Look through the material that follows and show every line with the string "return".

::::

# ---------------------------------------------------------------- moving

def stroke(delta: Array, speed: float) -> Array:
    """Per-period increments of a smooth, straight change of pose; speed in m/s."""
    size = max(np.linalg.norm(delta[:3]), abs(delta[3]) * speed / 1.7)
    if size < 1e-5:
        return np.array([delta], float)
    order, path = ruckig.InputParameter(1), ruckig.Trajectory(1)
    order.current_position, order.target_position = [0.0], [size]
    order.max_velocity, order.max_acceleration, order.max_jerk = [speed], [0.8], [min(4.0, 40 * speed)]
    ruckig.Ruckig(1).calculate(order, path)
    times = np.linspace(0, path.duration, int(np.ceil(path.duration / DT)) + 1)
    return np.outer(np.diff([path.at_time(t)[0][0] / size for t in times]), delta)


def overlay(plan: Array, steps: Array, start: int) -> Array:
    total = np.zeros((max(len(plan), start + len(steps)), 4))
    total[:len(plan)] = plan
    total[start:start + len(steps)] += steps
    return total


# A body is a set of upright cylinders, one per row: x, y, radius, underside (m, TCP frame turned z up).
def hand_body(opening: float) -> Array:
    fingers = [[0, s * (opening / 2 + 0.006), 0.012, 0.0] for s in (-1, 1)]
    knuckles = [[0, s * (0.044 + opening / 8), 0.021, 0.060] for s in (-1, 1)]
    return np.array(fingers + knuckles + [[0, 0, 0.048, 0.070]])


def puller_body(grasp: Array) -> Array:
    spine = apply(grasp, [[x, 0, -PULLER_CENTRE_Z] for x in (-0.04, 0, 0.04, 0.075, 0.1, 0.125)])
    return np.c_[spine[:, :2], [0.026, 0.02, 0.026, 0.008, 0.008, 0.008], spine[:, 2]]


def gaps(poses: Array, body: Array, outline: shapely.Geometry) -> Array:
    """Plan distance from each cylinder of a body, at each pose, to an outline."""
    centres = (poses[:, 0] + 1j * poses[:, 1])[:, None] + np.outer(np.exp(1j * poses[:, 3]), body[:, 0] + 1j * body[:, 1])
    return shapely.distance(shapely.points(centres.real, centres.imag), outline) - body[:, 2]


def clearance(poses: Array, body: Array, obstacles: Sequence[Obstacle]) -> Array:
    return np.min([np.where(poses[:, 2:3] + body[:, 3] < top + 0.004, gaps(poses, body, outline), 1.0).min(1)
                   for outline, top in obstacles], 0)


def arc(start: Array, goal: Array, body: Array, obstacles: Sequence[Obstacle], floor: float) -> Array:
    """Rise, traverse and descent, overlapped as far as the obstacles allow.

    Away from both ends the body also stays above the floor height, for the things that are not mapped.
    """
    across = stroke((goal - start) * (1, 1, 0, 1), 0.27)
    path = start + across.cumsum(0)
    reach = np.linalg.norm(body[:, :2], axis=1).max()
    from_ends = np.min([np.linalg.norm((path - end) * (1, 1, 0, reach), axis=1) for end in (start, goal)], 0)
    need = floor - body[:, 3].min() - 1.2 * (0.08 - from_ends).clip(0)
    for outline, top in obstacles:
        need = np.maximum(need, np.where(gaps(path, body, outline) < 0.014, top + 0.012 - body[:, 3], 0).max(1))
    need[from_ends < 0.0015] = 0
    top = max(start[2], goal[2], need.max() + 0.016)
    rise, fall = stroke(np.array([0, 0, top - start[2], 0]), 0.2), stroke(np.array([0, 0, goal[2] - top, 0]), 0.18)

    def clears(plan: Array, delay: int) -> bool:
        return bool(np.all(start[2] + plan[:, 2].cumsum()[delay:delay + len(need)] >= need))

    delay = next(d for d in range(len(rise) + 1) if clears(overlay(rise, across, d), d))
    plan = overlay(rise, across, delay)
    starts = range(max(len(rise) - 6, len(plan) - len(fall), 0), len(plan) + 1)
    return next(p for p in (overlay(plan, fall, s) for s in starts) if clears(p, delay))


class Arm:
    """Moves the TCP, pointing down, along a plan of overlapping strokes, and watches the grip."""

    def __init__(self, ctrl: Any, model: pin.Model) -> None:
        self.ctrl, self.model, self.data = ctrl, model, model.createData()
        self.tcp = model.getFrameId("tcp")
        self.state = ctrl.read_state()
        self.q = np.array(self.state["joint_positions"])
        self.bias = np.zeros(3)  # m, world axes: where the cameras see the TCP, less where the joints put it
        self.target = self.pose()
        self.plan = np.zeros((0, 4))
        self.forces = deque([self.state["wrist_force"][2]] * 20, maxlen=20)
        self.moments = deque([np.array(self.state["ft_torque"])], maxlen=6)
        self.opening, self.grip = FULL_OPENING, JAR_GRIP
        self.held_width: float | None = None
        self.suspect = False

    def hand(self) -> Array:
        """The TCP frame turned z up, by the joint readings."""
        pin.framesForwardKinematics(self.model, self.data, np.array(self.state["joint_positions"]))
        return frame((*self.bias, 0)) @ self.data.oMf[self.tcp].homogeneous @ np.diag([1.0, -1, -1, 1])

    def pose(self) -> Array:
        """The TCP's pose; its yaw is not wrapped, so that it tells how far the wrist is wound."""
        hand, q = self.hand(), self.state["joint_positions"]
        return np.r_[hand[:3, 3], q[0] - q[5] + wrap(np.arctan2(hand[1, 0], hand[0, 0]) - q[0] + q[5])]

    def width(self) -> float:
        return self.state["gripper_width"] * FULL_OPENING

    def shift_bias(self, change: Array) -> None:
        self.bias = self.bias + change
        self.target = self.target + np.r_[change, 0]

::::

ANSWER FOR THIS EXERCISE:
        return np.array([delta], float)
    return np.outer(np.diff([path.at_time(t)[0][0] / size for t in times]), delta)
    return total
    return np.array(fingers + knuckles + [[0, 0, 0.048, 0.070]])
    return np.c_[spine[:, :2], [0.026, 0.02, 0.026, 0.008, 0.008, 0.008], spine[:, 2]]
    return shapely.distance(shapely.points(centres.real, centres.imag), outline) - body[:, 2]
    return np.min([np.where(poses[:, 2:3] + body[:, 3] < top + 0.004, gaps(poses, body, outline), 1.0).min(1)
        return bool(np.all(start[2] + plan[:, 2].cumsum()[delay:delay + len(need)] >= need))
    return next(p for p in (overlay(plan, fall, s) for s in starts) if clears(p, delay))
        return frame((*self.bias, 0)) @ self.data.oMf[self.tcp].homogeneous @ np.diag([1.0, -1, -1, 1])
        return np.r_[hand[:3, 3], q[0] - q[5] + wrap(np.arctan2(hand[1, 0], hand[0, 0]) - q[0] + q[5])]
        return self.state["gripper_width"] * FULL_OPENING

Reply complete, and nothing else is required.